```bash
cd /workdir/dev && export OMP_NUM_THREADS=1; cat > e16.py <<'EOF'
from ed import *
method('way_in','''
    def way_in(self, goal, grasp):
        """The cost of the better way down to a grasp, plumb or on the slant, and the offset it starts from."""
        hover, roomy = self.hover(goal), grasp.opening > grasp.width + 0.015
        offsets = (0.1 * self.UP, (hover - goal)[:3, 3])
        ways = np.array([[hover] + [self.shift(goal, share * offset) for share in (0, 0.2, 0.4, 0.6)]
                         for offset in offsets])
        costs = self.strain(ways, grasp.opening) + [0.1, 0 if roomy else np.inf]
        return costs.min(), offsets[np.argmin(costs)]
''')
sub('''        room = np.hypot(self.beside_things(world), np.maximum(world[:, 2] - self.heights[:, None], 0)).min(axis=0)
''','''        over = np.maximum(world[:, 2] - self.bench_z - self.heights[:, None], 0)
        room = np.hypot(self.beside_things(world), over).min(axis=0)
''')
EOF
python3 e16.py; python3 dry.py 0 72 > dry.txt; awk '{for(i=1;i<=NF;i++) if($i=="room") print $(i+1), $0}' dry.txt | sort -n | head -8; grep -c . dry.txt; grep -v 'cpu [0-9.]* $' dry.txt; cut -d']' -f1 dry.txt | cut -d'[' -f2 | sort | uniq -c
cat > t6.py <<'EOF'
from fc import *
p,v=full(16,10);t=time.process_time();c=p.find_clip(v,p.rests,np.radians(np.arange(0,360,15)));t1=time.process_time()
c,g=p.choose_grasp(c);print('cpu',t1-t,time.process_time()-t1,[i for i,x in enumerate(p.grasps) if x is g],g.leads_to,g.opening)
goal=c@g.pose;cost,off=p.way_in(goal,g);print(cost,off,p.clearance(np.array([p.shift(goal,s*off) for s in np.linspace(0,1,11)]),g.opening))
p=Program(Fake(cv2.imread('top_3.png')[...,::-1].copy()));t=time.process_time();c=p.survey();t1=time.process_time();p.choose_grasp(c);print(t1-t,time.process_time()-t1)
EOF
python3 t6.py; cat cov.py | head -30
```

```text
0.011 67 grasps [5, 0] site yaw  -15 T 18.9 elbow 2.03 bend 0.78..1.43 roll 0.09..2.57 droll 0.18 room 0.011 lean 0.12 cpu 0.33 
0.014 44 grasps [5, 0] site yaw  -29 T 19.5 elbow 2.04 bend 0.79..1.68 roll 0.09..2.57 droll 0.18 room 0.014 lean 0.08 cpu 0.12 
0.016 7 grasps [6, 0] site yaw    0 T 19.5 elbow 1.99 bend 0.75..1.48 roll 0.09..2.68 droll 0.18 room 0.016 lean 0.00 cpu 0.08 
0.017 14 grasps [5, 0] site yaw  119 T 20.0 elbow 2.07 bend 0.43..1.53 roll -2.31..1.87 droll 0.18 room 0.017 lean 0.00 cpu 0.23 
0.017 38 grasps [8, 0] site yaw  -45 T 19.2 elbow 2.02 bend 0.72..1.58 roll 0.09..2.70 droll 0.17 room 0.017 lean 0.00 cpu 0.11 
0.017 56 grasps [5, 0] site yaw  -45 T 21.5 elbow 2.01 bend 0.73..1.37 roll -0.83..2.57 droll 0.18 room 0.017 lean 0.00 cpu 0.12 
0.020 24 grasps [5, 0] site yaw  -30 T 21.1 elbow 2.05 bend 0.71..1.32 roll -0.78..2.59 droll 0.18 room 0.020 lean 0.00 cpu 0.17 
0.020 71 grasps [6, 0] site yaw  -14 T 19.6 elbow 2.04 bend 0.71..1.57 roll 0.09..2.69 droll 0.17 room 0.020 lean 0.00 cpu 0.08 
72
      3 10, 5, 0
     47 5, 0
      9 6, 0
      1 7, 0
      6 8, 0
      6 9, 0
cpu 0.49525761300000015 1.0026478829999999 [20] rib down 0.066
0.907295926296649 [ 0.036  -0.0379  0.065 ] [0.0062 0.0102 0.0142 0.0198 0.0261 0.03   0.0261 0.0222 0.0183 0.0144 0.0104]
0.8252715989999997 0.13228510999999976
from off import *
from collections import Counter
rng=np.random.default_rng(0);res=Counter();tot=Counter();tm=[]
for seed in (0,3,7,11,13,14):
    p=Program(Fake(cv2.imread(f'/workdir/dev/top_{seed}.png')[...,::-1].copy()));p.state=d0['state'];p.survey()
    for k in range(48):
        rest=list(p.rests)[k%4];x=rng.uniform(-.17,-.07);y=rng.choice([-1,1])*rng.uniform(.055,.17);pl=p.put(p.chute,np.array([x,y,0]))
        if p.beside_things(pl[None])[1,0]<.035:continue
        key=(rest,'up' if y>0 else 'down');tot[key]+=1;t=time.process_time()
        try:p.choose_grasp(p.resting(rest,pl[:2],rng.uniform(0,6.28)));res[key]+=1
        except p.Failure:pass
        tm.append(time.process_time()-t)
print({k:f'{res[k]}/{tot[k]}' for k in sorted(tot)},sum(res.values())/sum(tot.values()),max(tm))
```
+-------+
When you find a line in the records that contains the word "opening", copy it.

        hover, roomy = self.hover(goal), grasp.opening > grasp.width + 0.015
        costs = self.strain(ways, grasp.opening) + [0.1, 0 if roomy else np.inf]
c,g=p.choose_grasp(c);print('cpu',t1-t,time.process_time()-t1,[i for i,x in enumerate(p.grasps) if x is g],g.leads_to,g.opening)
goal=c@g.pose;cost,off=p.way_in(goal,g);print(cost,off,p.clearance(np.array([p.shift(goal,s*off) for s in np.linspace(0,1,11)]),g.opening))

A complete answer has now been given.